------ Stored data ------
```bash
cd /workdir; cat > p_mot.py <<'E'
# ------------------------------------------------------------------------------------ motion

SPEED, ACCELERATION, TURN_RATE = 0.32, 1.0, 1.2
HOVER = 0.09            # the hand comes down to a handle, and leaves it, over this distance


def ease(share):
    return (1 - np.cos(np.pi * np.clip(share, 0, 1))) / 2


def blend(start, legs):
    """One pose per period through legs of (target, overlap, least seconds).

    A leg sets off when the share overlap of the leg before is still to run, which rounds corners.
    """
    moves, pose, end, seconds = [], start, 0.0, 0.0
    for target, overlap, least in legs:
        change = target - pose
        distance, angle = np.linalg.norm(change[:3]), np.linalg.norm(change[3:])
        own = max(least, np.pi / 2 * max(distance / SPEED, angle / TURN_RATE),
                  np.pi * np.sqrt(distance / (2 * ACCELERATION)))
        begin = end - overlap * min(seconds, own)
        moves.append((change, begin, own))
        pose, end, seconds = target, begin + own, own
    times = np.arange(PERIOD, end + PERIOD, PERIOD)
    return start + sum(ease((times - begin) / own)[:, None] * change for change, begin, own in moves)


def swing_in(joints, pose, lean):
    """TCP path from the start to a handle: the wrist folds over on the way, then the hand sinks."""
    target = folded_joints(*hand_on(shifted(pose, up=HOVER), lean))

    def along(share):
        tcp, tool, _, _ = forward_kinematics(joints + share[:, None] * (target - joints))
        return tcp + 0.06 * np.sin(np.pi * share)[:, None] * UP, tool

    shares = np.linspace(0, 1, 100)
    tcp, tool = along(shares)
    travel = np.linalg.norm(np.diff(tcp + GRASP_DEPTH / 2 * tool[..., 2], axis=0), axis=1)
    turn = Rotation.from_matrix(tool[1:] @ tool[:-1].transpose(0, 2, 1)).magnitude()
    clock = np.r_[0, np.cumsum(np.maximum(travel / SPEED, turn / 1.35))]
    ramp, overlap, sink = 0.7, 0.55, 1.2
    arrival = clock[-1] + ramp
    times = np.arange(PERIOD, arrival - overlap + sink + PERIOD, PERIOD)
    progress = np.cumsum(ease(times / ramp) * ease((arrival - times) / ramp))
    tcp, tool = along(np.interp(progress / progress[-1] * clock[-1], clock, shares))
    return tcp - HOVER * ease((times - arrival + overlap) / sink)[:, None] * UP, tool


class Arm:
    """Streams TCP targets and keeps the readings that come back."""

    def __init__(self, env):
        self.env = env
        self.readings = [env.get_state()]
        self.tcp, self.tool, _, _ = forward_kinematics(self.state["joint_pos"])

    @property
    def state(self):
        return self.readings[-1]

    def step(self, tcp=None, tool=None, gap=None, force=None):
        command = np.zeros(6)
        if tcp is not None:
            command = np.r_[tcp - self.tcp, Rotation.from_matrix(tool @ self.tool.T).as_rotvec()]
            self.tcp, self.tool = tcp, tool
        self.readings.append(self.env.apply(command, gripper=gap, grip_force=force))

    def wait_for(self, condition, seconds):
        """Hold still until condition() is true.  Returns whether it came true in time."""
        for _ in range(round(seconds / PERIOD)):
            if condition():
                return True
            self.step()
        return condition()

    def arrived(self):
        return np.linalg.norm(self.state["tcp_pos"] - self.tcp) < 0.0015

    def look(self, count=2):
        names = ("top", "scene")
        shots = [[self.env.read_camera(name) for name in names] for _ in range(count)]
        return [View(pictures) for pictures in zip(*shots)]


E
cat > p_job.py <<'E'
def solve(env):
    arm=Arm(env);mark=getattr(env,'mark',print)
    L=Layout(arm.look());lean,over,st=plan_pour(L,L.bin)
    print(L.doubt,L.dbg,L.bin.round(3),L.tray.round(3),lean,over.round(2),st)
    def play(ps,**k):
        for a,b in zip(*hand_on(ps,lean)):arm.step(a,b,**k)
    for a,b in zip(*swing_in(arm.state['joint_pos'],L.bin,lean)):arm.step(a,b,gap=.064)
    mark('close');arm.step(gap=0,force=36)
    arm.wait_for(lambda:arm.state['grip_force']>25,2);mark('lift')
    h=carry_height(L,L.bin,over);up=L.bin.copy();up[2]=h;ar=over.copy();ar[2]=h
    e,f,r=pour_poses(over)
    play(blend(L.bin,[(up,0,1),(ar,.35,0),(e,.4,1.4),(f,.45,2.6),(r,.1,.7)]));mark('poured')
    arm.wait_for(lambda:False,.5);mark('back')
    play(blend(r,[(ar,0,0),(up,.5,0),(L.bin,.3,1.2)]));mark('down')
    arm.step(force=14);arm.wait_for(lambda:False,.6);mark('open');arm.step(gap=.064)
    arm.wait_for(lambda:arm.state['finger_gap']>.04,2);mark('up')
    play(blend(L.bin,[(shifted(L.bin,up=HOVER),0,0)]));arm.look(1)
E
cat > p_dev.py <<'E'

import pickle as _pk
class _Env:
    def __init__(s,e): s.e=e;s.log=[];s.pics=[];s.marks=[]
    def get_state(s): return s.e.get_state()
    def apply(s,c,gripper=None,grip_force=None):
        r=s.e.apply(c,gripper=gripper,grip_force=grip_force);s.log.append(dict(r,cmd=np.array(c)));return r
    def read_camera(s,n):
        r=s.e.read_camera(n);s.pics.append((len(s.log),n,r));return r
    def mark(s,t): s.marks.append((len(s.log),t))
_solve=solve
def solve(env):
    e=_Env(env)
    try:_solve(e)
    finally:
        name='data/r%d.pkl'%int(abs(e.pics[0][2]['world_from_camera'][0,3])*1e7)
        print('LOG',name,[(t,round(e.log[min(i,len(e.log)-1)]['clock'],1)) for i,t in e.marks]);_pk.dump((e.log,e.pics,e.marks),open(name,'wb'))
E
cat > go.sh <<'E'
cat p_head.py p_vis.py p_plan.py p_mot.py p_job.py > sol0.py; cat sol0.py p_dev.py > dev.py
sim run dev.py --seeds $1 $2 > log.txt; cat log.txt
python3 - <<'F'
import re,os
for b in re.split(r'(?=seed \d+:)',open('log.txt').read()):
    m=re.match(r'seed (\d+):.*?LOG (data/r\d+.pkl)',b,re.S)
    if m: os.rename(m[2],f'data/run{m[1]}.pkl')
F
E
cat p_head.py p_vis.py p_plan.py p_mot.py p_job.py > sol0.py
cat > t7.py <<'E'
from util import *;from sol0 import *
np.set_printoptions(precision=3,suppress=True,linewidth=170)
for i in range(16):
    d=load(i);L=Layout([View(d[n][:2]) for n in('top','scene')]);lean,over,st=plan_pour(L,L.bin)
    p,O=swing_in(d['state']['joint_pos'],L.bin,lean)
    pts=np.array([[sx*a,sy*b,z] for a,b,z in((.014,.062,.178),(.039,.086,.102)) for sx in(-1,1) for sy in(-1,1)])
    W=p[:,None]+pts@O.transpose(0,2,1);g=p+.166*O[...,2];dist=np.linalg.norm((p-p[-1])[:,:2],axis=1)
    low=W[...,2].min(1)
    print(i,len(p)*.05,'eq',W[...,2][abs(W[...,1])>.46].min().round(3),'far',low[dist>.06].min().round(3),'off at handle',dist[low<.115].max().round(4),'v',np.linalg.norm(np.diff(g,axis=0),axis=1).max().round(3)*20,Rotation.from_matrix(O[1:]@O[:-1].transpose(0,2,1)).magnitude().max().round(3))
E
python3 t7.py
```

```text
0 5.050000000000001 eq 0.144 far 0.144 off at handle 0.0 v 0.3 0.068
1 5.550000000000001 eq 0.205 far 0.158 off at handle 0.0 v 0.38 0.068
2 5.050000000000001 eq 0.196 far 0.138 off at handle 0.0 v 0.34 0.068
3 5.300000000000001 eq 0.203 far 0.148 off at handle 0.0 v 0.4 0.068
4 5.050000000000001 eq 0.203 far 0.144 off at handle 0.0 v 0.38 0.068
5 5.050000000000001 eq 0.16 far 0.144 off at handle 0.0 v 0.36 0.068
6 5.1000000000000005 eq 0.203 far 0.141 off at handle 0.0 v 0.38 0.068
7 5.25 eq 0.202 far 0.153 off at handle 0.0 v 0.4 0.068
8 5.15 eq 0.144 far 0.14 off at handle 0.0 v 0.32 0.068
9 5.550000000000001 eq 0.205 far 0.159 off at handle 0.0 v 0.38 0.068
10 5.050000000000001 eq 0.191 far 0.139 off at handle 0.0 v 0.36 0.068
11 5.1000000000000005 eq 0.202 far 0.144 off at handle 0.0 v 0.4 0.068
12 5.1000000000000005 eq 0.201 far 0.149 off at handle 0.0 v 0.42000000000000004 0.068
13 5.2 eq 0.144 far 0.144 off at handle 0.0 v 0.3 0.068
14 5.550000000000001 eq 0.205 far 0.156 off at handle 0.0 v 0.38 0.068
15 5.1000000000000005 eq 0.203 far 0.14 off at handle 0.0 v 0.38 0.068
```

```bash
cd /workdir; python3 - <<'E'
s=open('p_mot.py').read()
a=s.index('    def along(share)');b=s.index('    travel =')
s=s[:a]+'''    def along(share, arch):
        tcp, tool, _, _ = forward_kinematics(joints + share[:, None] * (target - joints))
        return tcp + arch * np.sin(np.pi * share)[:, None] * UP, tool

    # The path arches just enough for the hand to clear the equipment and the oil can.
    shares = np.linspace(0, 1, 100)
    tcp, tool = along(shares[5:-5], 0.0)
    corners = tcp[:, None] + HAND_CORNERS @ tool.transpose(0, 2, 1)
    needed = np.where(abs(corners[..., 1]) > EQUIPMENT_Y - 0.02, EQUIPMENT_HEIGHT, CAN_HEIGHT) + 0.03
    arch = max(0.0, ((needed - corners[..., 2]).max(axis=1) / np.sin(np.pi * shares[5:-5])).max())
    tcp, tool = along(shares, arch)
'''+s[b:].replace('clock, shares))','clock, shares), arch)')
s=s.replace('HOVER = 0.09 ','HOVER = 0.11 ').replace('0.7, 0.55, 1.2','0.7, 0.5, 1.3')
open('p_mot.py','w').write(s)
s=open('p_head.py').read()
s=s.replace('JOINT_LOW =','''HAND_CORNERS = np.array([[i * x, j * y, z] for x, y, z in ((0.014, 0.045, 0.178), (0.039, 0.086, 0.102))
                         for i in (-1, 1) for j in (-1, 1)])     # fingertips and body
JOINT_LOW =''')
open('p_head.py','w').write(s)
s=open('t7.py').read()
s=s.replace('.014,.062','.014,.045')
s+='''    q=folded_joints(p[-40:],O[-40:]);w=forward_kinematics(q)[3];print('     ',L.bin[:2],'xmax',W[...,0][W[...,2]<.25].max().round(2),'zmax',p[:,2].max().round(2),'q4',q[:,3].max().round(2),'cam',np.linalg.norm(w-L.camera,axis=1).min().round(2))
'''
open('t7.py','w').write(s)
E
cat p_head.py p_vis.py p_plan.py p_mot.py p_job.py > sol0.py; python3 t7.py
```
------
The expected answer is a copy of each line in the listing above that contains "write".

open('p_mot.py','w').write(s)
open('p_head.py','w').write(s)
open('t7.py','w').write(s)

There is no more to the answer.